Testing, packing and shipping
Workers test products before packing and shipping. Much of the testing is done by machines. However, workers in the testing area are exposed to:
- noise: Machines open, close, tap, thump, shake, and vibrate when testing electronic products. They beep and sound alarms when electronics pass or fail tests. Workers hear these sounds over and over without earplugs. Find out if your workplace is too loud, how to use earplugs, and how to reduce noise in your factory.
- light: Workers who test screens are exposed to bright light as they set screens and monitors to the right colors. See Chapter 14: Light for more information about eye health and lights.
- injury: Larger electronic products become a danger when they are moved from place to place. You can get hurt if something falls or breaks open, exposing you to sharp edges or chemicals. Sometimes you can still smell chemicals being released from the product. Knowing what chemicals were used to make it and clean it can help you be better prepared in case anyone becomes ill from exposure.
Disposing of waste
Chemicals used in the factory are recycled or just thrown away as waste. This can harm workers as well as the surrounding communities.
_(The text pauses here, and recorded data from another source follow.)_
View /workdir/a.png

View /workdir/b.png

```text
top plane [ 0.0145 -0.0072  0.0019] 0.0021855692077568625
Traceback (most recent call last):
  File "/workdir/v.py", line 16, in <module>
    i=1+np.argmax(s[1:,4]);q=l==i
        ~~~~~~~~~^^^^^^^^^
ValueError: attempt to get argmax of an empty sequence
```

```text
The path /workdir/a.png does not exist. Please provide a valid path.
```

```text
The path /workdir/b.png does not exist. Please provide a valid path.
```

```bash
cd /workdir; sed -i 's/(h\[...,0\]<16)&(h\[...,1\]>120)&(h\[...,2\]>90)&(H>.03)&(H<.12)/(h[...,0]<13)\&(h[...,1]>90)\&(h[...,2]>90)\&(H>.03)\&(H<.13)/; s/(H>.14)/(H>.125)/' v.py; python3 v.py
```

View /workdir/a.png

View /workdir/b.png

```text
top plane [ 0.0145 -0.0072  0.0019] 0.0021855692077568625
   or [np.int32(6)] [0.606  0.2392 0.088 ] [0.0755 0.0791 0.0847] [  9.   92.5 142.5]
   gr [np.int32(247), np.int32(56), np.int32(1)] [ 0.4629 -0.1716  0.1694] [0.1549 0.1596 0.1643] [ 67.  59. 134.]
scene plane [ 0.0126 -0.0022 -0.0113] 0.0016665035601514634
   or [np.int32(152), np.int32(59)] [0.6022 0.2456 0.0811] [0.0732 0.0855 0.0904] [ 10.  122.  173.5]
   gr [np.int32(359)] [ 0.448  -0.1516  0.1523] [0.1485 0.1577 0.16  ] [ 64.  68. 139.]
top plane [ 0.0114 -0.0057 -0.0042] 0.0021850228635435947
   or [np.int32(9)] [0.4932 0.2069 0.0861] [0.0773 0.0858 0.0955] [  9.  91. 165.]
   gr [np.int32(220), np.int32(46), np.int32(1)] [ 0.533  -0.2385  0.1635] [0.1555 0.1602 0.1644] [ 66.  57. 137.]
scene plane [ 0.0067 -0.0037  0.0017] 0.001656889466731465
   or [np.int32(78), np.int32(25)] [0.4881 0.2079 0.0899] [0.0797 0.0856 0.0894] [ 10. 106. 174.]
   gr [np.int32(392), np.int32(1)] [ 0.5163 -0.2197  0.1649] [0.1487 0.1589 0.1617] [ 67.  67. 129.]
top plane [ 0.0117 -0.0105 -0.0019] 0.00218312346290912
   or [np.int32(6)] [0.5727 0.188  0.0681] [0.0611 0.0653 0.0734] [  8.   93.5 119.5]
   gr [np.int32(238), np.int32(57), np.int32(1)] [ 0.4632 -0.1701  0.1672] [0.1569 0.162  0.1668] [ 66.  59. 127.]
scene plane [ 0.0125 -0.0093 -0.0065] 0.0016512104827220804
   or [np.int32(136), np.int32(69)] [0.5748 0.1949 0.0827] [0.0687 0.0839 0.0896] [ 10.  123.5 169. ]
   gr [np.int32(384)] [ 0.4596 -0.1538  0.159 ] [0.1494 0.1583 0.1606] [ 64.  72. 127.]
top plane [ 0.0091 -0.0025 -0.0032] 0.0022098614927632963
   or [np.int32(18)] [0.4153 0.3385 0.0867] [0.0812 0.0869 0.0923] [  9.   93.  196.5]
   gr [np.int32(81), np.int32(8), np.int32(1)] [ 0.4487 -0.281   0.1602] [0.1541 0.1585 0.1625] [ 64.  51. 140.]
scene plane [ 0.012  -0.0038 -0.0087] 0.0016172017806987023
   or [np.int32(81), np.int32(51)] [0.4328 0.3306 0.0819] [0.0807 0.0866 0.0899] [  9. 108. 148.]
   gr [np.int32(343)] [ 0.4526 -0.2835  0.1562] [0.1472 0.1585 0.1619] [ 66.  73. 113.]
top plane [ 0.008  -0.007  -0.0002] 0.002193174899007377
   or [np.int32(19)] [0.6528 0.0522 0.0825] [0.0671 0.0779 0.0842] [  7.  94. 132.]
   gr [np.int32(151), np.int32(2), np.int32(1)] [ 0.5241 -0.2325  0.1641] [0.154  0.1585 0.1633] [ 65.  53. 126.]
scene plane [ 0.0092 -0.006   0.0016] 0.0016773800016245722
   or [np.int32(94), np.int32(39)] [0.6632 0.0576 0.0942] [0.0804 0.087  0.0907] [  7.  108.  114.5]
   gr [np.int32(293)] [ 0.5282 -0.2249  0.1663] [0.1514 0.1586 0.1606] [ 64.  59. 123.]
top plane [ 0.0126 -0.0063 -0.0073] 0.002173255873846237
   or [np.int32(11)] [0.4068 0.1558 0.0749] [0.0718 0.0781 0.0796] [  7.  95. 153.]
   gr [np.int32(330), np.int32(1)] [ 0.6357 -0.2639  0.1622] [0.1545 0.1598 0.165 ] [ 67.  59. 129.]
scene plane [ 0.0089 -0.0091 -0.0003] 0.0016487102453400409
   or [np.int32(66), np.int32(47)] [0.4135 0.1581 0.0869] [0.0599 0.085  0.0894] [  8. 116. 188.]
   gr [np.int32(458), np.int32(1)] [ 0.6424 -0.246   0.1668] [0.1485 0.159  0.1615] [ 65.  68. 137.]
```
- Air pollution: The fumes from acids, plastics and solvents go through the ventilation systems. In some factories, ventilation filters out the chemicals but usually the fumes are directly released into the air without filtering.
- Water pollution: The chemicals in the many baths used in electronics manufacturing go through different processes designed to separate, filter, and neutralize them. Some can be reused. Some are sent to a landfill. After the water has been "cleaned," it is released into the community water system. Sometimes the water still contains a lot of chemicals. And when it combines with water from other factories, the people in the community may get very poisonous water!
- Solid waste: Metals, glues, and other chemicals in solid form are usually not separated. Whatever cannot be recycled or neutralized is sent to a landfill.
Worker and community groups have joined together to get factories to take responsibility for the safe disposal of factory waste. Or even better, not to generate any waste at all! (See Chapter 33: Pollution from factories.)
Recycling electronics
After they are thrown away, many electronics are dumped in communities in Asia and Africa. People working by themselves or in small groups open the electronics, breaking screens and shells to get to the PrCBs. They melt plastic casings and wires to get inside to the gold, silver, and other metals that they remove and then sell to make a living.
If you work recycling electronics, you are exposed to many of the chemicals used in production as well as other, even more dangerous chemicals created by burning the material.
You can reduce the amount of chemicals that get into your body by:
- Wearing gloves and clothing that covers all your skin.
- Wearing eye covers or goggles.
- Wearing a mouth and nose cover. A bandana or cloth will not protect you from chemical fumes, but it will keep some of the dust out.